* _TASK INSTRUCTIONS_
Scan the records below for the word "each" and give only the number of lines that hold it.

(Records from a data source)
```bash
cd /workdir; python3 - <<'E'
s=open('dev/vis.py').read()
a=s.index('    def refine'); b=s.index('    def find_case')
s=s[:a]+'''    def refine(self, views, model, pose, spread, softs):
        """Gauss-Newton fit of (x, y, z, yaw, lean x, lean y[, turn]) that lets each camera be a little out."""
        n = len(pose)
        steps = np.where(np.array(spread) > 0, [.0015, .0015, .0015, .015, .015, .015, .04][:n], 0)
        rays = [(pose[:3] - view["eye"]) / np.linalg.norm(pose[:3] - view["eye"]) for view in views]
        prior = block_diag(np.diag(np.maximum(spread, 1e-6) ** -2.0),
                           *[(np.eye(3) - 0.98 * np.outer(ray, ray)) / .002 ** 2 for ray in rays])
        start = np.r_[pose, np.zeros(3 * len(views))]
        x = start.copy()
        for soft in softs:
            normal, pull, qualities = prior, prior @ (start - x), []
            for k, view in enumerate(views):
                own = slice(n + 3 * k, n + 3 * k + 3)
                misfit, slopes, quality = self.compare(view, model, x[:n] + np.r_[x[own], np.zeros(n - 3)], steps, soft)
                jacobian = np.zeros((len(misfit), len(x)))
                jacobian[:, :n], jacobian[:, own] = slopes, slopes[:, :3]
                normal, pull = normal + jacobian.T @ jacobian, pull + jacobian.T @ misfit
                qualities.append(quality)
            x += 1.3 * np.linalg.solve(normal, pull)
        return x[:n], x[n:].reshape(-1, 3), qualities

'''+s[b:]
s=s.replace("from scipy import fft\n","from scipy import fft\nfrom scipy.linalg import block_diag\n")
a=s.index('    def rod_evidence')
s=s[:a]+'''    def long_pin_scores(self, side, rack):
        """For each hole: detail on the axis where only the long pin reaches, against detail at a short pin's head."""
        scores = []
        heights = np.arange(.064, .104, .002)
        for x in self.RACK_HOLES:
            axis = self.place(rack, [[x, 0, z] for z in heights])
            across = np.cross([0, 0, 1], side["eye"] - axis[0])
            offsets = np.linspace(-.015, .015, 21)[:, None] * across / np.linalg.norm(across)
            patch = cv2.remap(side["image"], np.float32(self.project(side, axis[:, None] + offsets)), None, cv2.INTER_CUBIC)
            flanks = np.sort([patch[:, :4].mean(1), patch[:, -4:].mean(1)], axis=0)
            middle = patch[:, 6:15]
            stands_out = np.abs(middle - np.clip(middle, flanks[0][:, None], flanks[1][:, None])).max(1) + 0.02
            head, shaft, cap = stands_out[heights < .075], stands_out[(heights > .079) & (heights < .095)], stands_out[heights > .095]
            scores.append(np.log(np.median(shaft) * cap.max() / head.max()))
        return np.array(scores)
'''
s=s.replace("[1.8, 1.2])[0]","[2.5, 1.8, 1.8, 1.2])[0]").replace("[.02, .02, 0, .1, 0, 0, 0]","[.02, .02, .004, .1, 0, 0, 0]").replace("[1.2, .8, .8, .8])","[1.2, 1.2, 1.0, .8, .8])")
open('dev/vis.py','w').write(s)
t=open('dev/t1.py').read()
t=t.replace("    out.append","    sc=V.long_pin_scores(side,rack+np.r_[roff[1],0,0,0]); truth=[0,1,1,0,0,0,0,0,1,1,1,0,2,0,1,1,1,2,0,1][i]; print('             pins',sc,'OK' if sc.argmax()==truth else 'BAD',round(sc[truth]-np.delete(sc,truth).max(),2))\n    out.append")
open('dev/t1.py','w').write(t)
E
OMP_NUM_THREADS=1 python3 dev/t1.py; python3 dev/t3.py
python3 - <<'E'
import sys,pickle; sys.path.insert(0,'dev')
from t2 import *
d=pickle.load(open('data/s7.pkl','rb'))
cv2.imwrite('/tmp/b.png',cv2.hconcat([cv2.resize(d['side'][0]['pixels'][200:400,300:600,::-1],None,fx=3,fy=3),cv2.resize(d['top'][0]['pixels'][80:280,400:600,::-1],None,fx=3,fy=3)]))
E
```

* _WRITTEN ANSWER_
2